ICE out

I cannot enunciate more completely the simplicity of this sentiment. Get the masked, incompetent, and unaccountable state police off our streets, off the payrolls, into court rooms, and in community reconciliation. Recently listening to a podcast, a therapist made the point that one cannot fix systemic oppression individually.

One cannot individually practice enough wellness strategies to end the stress of being profiled, assaulted on the street and in one’s home, pulled from one’s car, snatched off of a plane en route to one’s family, locked for months in an overcrowded facility not designed for human habitation, or murdered by uniformed slave catchers claiming a moral righteousness as they enact inhumanities upon us and in witness of us with the backing of the arsenal of the United States. The best one can do with individual therapy, in my view, is recognize where individual agency ends and collective action begins. Ultimately, the goal of any therapy would be a well-adjusted individual in a supportive environment free of chronic violence and full of guarantees for our universal human rights.

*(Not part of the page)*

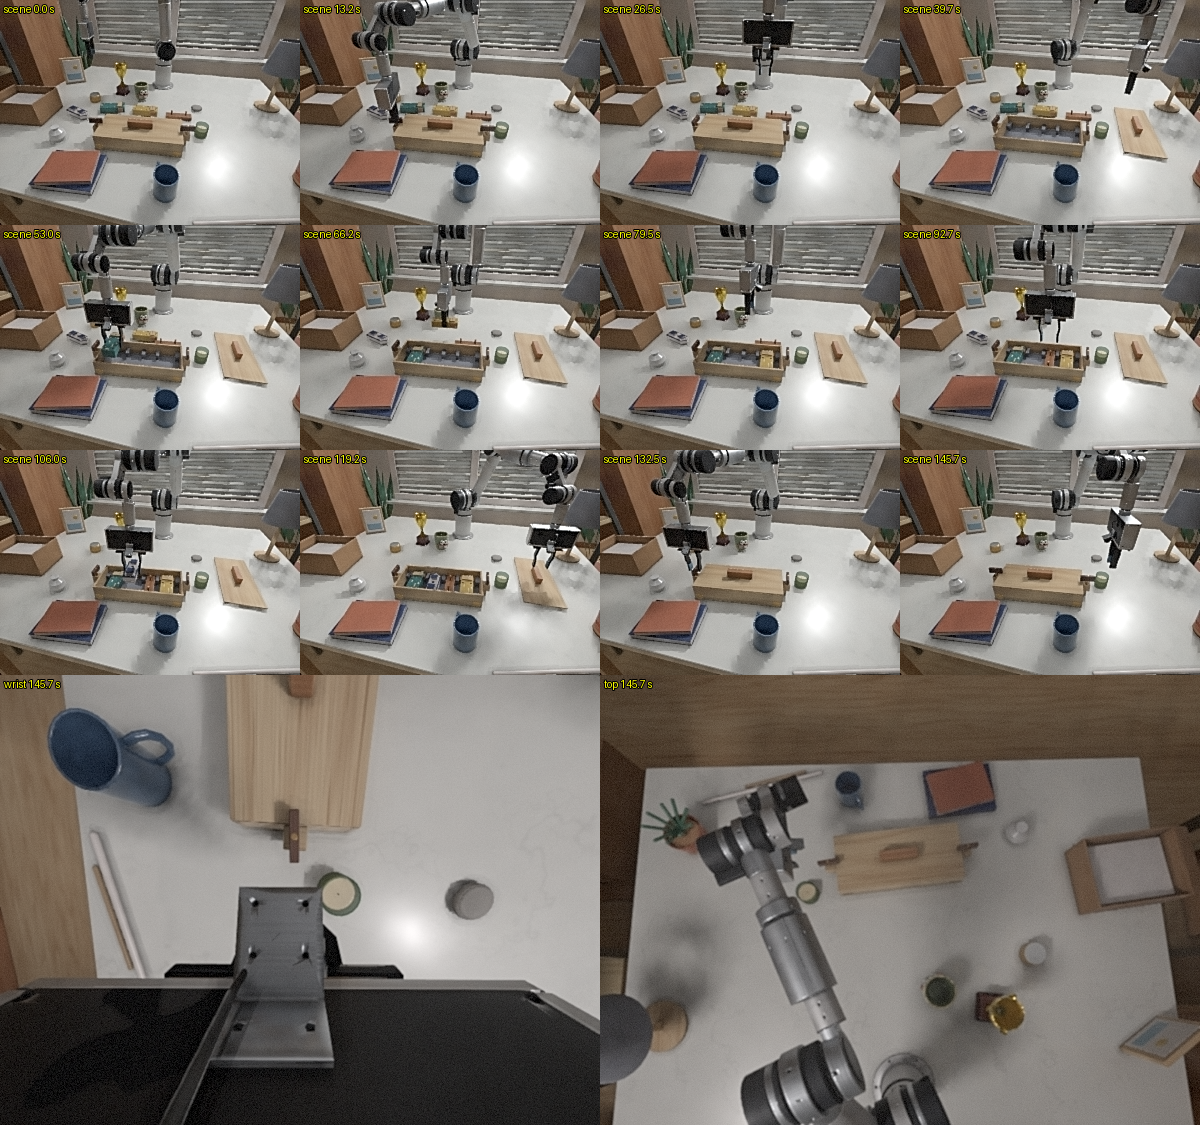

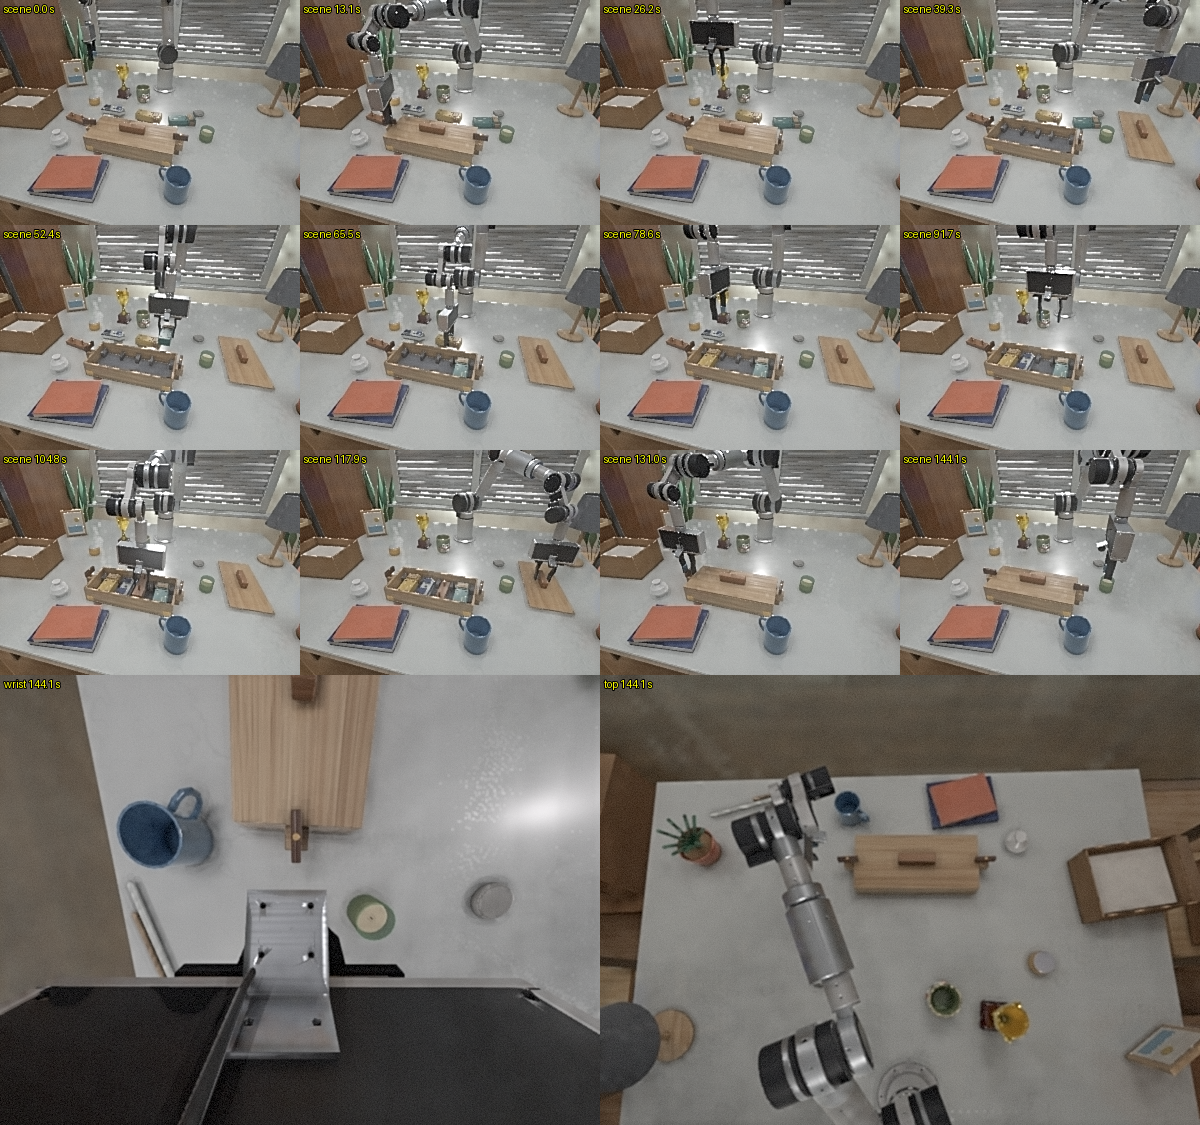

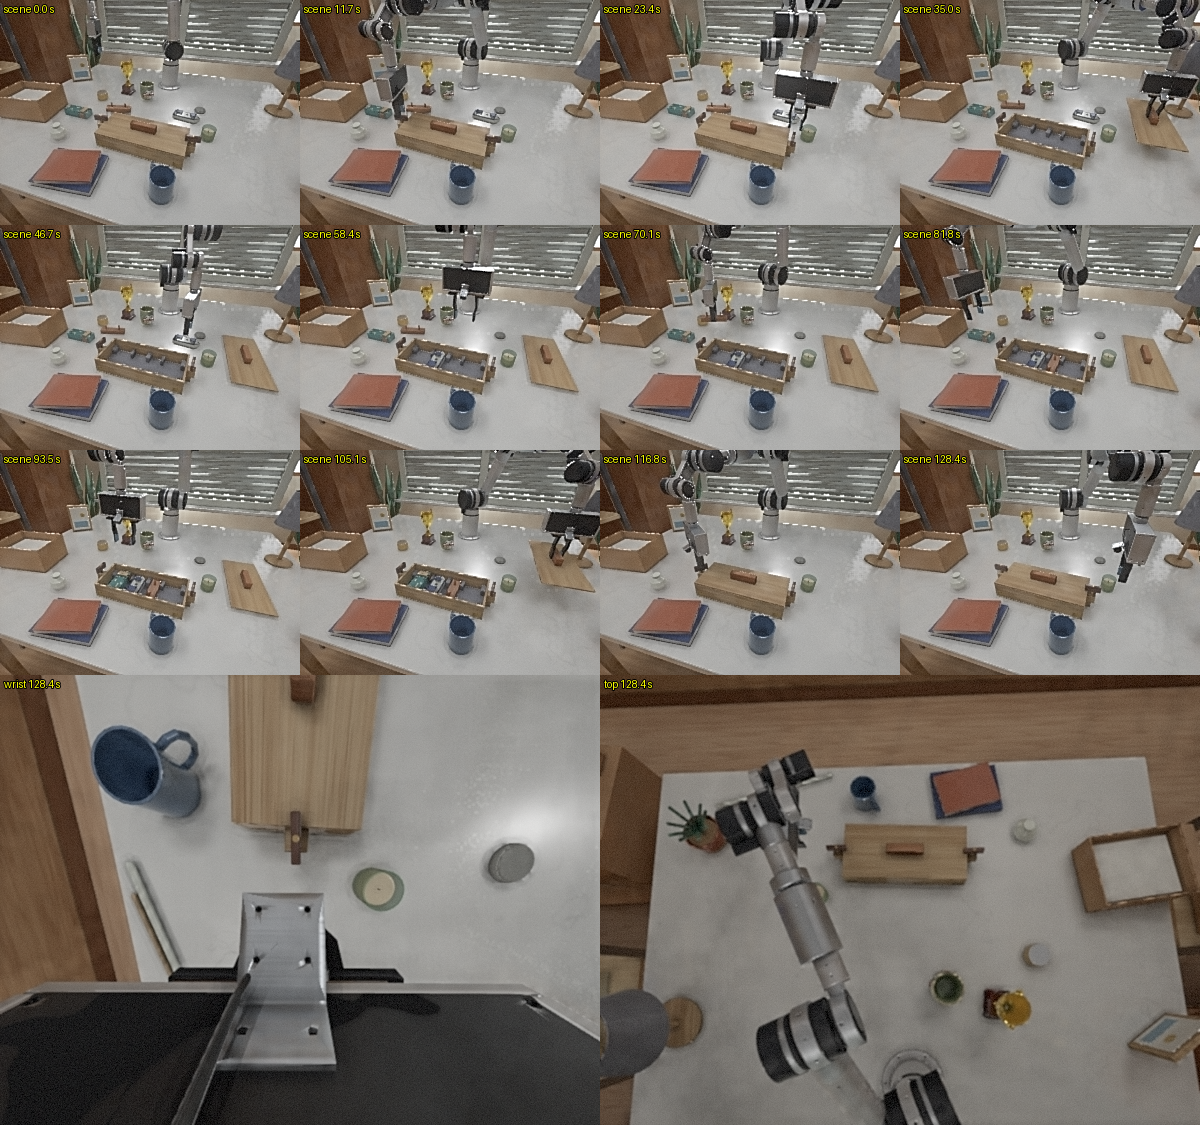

Thus, I must speak up, “ICE Out!” Sometimes the most important boundary to set is “¡Ya Basta!” or “Enough Already!” We do not have to know the solution to declare that this violence must end now. We are all humans and deserve dignity, compassion, and safety regardless of who we are, where we are from, and why we are in our current circumstance. The somatic experience of this moment should be unsettling because it is breaking the web of life and community that makes us whole, capable, and loving individuals. The somatic experience of wholeness is the right of all humans.